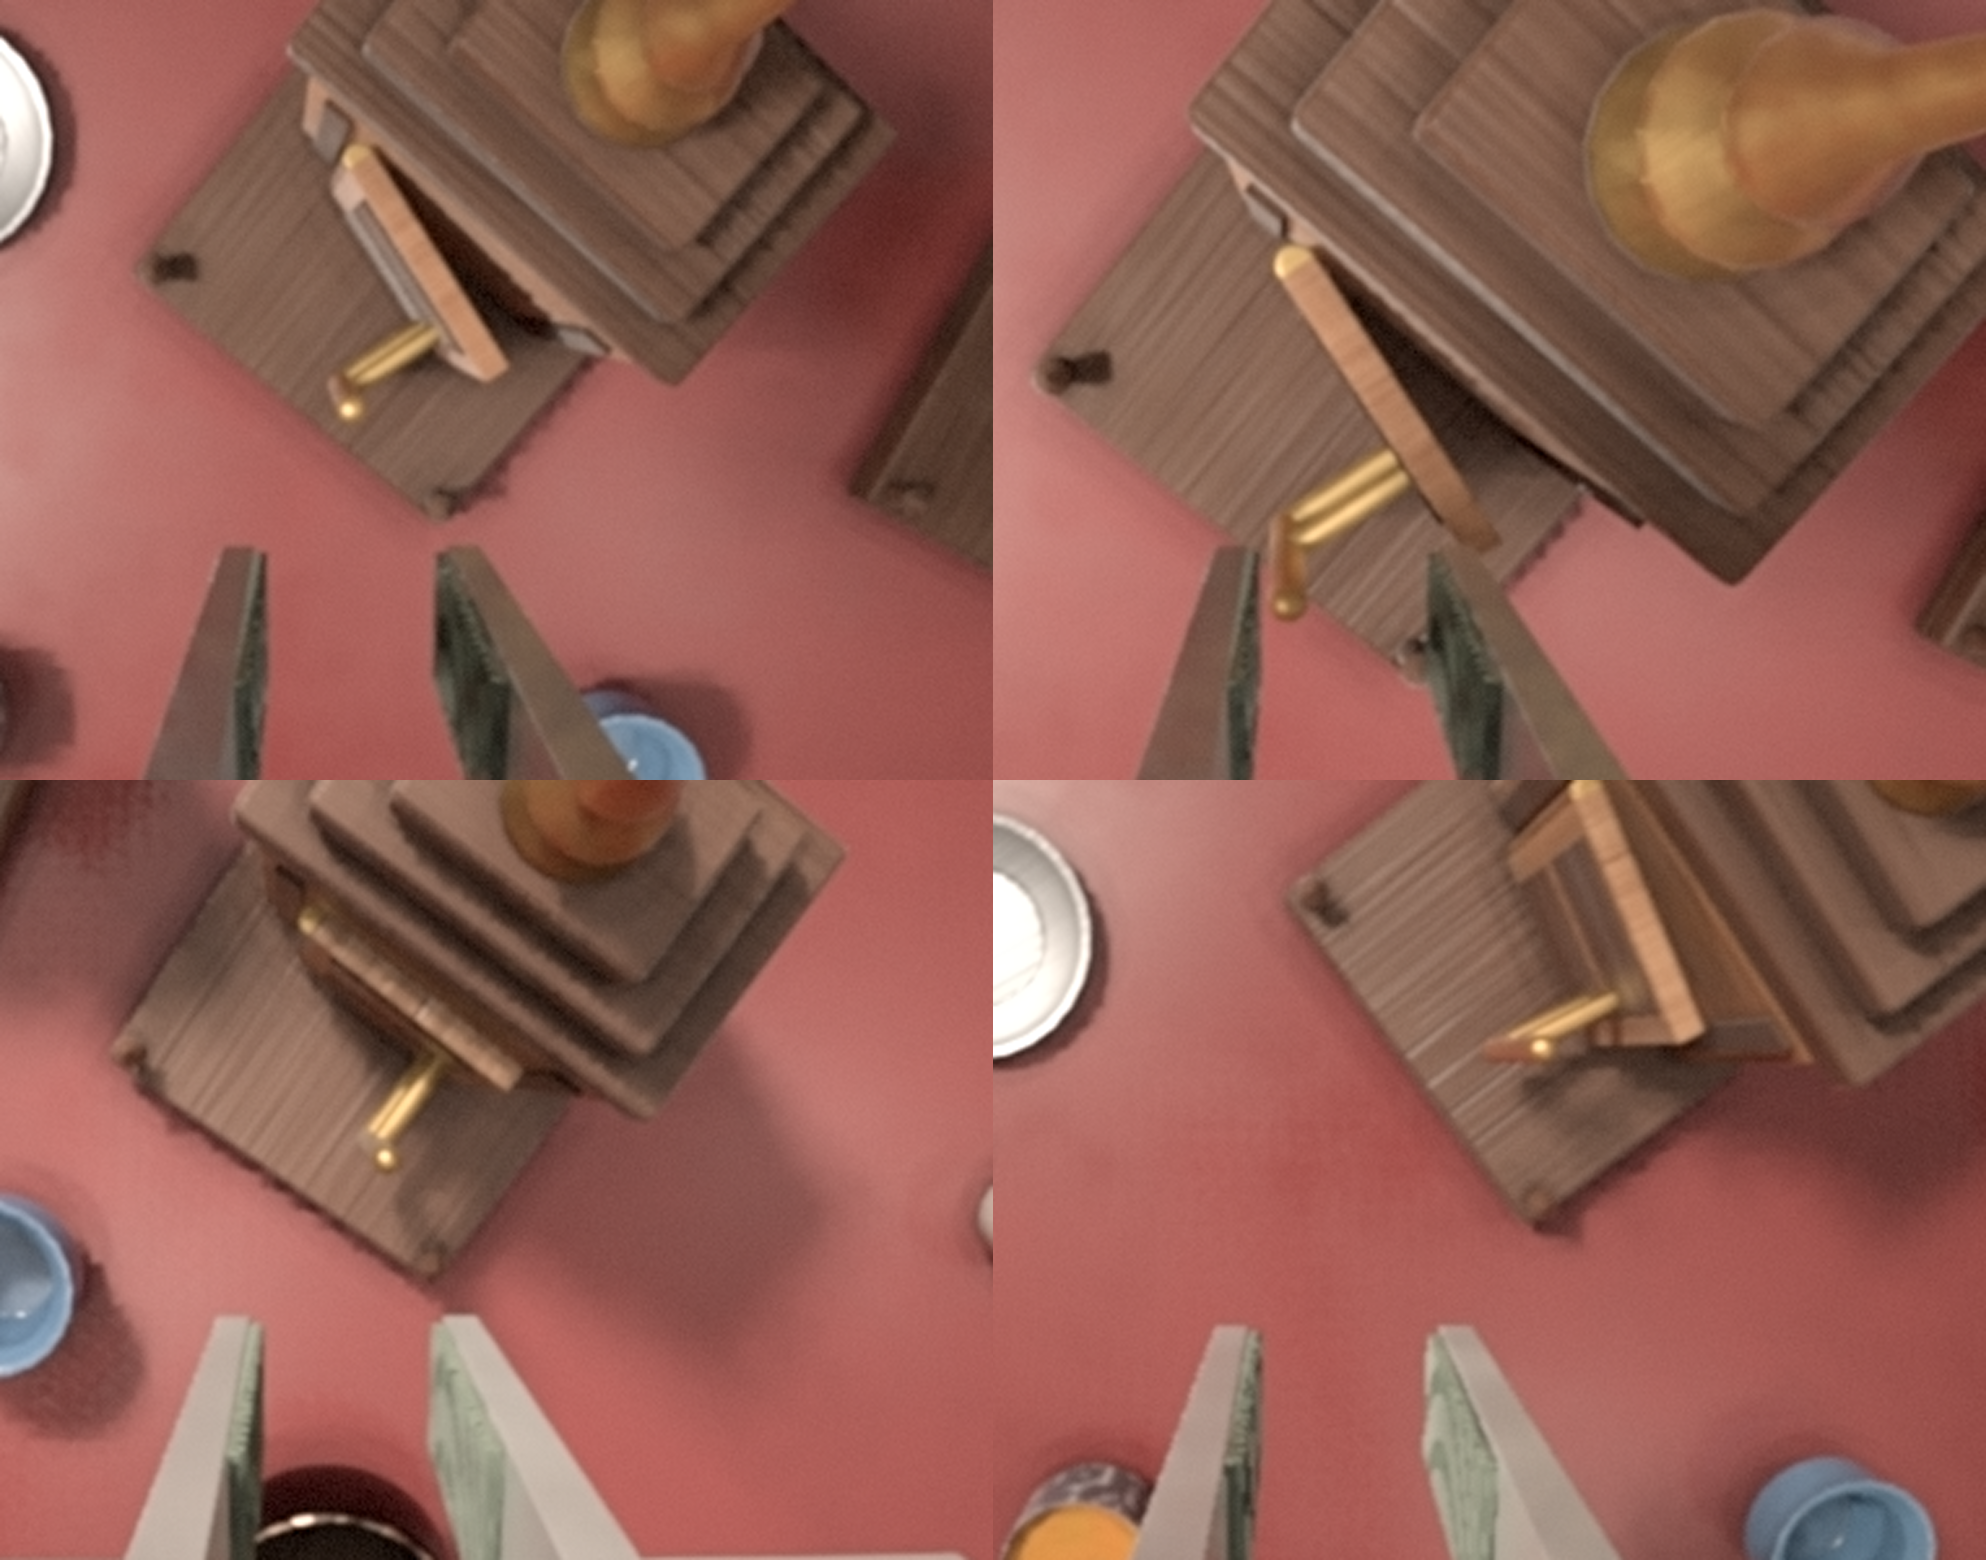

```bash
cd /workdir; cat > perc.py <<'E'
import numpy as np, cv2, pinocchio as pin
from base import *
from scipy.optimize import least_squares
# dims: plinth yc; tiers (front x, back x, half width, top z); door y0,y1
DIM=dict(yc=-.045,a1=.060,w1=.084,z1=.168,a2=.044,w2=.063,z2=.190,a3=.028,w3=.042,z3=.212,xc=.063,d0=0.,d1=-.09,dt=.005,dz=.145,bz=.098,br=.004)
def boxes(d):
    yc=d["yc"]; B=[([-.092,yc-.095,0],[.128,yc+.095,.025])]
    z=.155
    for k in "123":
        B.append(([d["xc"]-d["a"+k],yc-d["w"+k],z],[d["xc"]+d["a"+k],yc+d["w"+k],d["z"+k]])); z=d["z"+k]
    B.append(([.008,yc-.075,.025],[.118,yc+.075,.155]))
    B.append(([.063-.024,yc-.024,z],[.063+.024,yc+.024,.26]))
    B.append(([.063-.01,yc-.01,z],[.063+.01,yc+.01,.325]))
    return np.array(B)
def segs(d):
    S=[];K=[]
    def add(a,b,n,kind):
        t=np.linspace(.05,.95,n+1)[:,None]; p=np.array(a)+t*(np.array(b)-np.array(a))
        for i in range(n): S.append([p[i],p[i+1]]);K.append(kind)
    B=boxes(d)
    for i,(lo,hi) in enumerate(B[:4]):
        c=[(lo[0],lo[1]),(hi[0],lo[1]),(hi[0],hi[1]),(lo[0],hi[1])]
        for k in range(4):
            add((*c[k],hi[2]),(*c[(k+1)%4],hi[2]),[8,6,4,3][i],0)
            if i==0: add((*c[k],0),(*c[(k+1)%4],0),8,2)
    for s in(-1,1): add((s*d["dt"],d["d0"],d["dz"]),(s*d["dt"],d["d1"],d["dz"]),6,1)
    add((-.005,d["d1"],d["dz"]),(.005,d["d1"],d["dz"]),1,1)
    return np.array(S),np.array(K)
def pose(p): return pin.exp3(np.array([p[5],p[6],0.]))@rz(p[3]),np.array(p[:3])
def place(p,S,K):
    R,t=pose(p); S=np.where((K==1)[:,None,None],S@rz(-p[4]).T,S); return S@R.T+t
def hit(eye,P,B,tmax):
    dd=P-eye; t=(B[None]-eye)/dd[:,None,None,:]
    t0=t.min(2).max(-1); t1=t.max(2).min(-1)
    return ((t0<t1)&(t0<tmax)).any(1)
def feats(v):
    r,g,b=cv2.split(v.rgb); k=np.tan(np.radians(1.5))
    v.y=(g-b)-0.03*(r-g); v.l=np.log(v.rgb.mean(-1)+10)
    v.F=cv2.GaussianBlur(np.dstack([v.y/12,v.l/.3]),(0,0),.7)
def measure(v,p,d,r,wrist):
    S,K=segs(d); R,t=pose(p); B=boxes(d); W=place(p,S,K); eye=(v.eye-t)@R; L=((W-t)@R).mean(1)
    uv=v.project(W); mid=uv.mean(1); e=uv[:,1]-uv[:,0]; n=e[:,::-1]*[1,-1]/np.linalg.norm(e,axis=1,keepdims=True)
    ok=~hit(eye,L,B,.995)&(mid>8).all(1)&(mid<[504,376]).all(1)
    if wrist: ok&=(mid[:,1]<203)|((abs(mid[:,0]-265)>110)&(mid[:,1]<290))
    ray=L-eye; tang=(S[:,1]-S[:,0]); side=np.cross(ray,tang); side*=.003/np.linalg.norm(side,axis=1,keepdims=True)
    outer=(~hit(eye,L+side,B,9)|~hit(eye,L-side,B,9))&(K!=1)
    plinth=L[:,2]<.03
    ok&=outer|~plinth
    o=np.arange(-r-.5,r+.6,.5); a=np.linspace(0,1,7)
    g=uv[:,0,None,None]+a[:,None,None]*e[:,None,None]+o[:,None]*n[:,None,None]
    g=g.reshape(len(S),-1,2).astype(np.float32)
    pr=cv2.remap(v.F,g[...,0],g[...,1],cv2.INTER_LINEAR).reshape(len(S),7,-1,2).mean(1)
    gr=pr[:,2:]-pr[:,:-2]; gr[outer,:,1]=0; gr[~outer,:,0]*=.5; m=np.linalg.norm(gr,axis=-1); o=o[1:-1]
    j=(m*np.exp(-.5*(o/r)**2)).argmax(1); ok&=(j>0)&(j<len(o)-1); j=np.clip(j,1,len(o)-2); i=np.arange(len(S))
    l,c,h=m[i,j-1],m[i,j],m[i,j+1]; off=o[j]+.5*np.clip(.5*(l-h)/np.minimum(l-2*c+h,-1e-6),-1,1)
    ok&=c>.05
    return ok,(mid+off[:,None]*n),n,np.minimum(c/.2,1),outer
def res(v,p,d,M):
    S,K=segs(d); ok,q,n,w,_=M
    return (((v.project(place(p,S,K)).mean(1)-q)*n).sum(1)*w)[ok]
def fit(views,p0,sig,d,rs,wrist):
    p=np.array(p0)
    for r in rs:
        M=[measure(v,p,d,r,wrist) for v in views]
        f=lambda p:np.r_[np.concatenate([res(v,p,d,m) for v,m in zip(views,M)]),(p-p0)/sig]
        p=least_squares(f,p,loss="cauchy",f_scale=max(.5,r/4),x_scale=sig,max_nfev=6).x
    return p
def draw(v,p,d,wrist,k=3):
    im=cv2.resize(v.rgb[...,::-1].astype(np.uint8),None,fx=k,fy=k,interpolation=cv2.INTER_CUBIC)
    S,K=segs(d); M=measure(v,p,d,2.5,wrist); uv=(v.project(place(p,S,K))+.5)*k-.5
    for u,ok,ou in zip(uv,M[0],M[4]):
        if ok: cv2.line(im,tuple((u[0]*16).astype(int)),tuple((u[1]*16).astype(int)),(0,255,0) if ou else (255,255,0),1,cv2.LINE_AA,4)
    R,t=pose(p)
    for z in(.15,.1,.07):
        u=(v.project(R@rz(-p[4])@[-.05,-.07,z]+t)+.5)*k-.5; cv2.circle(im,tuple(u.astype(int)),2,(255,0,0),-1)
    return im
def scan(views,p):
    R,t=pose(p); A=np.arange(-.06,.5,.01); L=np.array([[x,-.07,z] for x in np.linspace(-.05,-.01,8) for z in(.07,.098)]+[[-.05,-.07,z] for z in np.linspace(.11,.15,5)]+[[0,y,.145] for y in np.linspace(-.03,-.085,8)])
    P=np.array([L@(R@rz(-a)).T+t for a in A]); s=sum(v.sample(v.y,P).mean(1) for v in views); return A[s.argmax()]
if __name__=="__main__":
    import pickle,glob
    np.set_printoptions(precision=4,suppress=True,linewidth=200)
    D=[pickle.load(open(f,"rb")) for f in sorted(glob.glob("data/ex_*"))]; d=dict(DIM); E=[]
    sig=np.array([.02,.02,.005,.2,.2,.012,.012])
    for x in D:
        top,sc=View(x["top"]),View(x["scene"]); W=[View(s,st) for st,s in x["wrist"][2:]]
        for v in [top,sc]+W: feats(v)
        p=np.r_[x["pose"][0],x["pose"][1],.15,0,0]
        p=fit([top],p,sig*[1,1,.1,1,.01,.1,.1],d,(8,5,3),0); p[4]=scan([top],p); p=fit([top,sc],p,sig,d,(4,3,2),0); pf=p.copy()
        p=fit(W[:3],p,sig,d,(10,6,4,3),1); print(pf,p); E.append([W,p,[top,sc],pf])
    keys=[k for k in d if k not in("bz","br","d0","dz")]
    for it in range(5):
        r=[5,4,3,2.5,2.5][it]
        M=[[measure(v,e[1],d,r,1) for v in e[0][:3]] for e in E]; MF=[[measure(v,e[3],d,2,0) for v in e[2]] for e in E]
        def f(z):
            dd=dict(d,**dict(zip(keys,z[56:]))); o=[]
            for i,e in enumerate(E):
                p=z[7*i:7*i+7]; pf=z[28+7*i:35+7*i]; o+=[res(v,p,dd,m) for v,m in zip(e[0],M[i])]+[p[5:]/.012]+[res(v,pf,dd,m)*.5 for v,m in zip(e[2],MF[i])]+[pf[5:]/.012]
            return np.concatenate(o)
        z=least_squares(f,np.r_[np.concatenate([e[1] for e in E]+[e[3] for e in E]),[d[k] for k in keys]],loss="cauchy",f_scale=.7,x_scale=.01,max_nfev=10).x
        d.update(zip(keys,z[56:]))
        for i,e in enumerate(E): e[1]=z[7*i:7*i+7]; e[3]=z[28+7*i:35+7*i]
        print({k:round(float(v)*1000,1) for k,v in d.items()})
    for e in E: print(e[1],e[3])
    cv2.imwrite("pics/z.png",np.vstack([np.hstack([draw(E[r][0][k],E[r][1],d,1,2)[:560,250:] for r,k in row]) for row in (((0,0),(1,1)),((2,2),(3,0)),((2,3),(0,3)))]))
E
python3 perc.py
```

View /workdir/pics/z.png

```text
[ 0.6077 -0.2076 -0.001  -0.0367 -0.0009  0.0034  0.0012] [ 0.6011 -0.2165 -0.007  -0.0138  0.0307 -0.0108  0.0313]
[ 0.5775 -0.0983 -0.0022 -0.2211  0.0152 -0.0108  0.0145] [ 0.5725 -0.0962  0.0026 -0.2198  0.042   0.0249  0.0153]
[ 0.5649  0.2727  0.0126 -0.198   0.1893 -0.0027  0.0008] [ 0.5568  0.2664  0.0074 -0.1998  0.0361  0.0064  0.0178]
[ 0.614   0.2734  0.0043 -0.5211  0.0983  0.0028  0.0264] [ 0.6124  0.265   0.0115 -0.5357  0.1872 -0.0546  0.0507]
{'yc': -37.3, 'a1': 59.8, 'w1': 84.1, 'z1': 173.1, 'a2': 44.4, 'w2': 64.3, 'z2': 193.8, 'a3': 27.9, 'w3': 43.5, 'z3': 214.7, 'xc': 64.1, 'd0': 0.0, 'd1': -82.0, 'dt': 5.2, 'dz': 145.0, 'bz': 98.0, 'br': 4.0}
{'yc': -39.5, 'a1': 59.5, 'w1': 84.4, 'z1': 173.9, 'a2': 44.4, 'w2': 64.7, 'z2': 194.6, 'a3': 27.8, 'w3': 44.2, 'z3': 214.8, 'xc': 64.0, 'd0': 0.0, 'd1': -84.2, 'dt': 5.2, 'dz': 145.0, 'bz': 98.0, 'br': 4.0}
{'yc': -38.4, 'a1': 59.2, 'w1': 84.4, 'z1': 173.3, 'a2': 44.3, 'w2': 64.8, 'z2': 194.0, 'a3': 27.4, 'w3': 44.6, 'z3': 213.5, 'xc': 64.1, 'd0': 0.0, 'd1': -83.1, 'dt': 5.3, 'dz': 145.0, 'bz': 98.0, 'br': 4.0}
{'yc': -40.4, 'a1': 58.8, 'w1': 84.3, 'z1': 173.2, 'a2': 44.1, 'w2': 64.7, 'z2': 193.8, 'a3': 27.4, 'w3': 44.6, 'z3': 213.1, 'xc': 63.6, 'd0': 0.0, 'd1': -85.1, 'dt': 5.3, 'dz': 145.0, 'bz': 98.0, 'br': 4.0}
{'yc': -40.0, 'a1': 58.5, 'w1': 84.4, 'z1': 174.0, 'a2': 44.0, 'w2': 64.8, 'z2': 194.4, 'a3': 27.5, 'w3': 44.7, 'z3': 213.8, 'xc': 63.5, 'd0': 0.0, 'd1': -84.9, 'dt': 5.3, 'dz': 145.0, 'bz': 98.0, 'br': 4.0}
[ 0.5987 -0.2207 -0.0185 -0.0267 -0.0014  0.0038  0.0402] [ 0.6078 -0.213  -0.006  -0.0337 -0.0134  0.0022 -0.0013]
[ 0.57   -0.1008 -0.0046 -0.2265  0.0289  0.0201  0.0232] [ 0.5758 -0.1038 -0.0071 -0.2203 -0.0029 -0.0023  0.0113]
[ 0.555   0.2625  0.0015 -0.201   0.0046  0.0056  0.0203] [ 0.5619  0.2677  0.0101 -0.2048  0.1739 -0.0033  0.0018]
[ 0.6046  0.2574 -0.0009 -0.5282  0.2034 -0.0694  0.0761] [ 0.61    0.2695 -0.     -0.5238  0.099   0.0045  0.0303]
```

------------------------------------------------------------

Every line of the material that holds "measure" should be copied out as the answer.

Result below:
def measure(v,p,d,r,wrist):
        M=[measure(v,p,d,r,wrist) for v in views]
    S,K=segs(d); M=measure(v,p,d,2.5,wrist); uv=(v.project(place(p,S,K))+.5)*k-.5
        M=[[measure(v,e[1],d,r,1) for v in e[0][:3]] for e in E]; MF=[[measure(v,e[3],d,2,0) for v in e[2]] for e in E]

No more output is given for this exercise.